The city of Detroit unquestionably faces major revitalization challenges:

“Now, a city of nearly 2 million in the 1950s has declined to less than half that number. On some blocks, only one or two occupied houses remain, surrounded by trash-strewn lots and vacant, burned-out homes. Scavengers have stripped anything of value from empty buildings. According to one recent estimate, Detroit has 33,500 empty houses and 91,000 vacant residential lots.

“Several other declining industrial cities, such as Youngstown, Ohio, have also accepted downsizing. Since 2005, Youngstown has been tearing down a few hundred houses a year. But Detroit’s plans dwarf that effort. The approximately 40 square miles of vacant property in Detroit is larger than the entire city of Youngstown.

“Faced with a $300 million budget deficit and a dwindling tax base, Bing argues that the city can’t continue to pay for police patrols, fire protection and other services for all areas.”

And the federal government will be a key player. Detroit, one of the worst run cities in the nation, can’t “afford” to fund the program, so it’s looking to the Federal government for the funds to implement the plan:

“The current plan would demolish about 10,000 houses and empty buildings in three years and pump new investment into stronger neighborhoods. In the neighborhoods that would be cleared, the city would offer to relocate residents or buy them out. The city could use tax foreclosure to claim abandoned property and invoke eminent domain for those who refuse to leave, much as cities now do for freeway projects.

“The mayor has begun lobbying Washington for support, and last month Detroit was awarded $40.8 million for renewal work. The federally funded Detroit Housing Commission supports Bing’s plan.

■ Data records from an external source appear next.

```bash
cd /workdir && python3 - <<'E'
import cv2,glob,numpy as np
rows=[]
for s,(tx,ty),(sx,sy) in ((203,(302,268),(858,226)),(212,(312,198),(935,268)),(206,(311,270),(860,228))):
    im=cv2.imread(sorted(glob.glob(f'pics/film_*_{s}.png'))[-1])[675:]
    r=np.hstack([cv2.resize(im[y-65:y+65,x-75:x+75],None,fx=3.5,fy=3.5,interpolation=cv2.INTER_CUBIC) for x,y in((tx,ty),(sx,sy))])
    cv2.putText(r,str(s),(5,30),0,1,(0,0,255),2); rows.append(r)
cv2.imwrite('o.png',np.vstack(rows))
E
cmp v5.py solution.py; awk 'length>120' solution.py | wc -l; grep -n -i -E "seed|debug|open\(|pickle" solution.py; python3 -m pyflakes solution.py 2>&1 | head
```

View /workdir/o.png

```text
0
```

“It takes a true partnership, because we don’t want to invest in a neighborhood that the city is not going to invest in,” said Eugene E. Jones, executive director of the commission.”

It’s both sad and unfortunate when urban “leadership” is lionized for restricting freedom and choice rather than finding creative ways to tap into individual (and neighborhood level) freedom, creativity, and innovation. But, this doesn’t fit the progressive idea that government solves problems instead of people working outside formal political channels.

Perhaps the solution is not more central planning, but more decentralized governance. The city could focus on using managed competition to de-bundle public services such as water, sewer, law enforcement, and even fire services so they can be scaled to the needs and willingness to pay for individual neighborhoods rather than attempting to provide services in a one-size fits all approach that can’t be sustained.

Detroit’s large geographic size could be an opportunity to experiment in decentralized urban governance that empowers neighborhoods rather than central planning that has historically shown little ability to reverse urban decline in Detroit or elsewhere.